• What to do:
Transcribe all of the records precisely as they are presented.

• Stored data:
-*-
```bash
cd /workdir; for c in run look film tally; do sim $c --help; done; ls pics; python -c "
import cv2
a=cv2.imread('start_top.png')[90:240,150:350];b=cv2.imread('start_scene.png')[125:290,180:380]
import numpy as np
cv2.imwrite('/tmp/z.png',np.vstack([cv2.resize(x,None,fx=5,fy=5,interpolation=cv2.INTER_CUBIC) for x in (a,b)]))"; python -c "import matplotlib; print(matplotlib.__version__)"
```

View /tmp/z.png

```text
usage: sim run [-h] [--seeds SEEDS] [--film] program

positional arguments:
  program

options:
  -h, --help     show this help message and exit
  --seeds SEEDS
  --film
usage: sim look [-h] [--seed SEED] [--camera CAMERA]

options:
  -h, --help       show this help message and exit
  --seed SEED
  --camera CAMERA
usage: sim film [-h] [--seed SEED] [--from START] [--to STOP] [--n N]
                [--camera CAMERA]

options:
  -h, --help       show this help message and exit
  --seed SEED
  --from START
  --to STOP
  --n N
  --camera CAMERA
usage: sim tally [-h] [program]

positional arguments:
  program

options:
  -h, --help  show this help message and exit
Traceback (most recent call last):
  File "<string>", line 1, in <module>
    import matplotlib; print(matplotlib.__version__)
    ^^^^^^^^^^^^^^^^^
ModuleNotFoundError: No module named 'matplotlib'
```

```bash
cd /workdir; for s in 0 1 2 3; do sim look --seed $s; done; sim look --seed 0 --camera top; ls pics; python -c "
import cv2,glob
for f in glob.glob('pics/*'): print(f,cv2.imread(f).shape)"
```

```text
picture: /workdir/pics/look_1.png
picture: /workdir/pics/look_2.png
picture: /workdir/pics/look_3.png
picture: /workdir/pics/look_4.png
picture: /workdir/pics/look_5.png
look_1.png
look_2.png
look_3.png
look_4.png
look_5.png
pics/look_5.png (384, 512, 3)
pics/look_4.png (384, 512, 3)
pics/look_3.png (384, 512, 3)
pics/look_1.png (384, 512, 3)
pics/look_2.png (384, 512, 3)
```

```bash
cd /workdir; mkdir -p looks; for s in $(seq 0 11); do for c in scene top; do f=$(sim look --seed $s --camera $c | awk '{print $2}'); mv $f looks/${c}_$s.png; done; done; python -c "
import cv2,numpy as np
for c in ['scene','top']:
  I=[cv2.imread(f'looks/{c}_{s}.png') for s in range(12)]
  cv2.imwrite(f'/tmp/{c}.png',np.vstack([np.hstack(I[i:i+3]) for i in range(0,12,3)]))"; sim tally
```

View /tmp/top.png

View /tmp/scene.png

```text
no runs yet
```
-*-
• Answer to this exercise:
```bash
cd /workdir; for c in run look film tally; do sim $c --help; done; ls pics; python -c "
import cv2
a=cv2.imread('start_top.png')[90:240,150:350];b=cv2.imread('start_scene.png')[125:290,180:380]
import numpy as np
cv2.imwrite('/tmp/z.png',np.vstack([cv2.resize(x,None,fx=5,fy=5,interpolation=cv2.INTER_CUBIC) for x in (a,b)]))"; python -c "import matplotlib; print(matplotlib.__version__)"
```

View /tmp/z.png

```text
usage: sim run [-h] [--seeds SEEDS] [--film] program

positional arguments:
  program

options:
  -h, --help     show this help message and exit
  --seeds SEEDS
  --film
usage: sim look [-h] [--seed SEED] [--camera CAMERA]

options:
  -h, --help       show this help message and exit
  --seed SEED
  --camera CAMERA
usage: sim film [-h] [--seed SEED] [--from START] [--to STOP] [--n N]
                [--camera CAMERA]

options:
  -h, --help       show this help message and exit
  --seed SEED
  --from START
  --to STOP
  --n N
  --camera CAMERA
usage: sim tally [-h] [program]

positional arguments:
  program

options:
  -h, --help  show this help message and exit
Traceback (most recent call last):
  File "<string>", line 1, in <module>
    import matplotlib; print(matplotlib.__version__)
    ^^^^^^^^^^^^^^^^^
ModuleNotFoundError: No module named 'matplotlib'
```

```bash
cd /workdir; for s in 0 1 2 3; do sim look --seed $s; done; sim look --seed 0 --camera top; ls pics; python -c "
import cv2,glob
for f in glob.glob('pics/*'): print(f,cv2.imread(f).shape)"
```

```text
picture: /workdir/pics/look_1.png
picture: /workdir/pics/look_2.png
picture: /workdir/pics/look_3.png
picture: /workdir/pics/look_4.png
picture: /workdir/pics/look_5.png
look_1.png
look_2.png
look_3.png
look_4.png
look_5.png
pics/look_5.png (384, 512, 3)
pics/look_4.png (384, 512, 3)
pics/look_3.png (384, 512, 3)
pics/look_1.png (384, 512, 3)
pics/look_2.png (384, 512, 3)
```

```bash
cd /workdir; mkdir -p looks; for s in $(seq 0 11); do for c in scene top; do f=$(sim look --seed $s --camera $c | awk '{print $2}'); mv $f looks/${c}_$s.png; done; done; python -c "
import cv2,numpy as np
for c in ['scene','top']:
  I=[cv2.imread(f'looks/{c}_{s}.png') for s in range(12)]
  cv2.imwrite(f'/tmp/{c}.png',np.vstack([np.hstack(I[i:i+3]) for i in range(0,12,3)]))"; sim tally
```

View /tmp/top.png

View /tmp/scene.png

```text
no runs yet
```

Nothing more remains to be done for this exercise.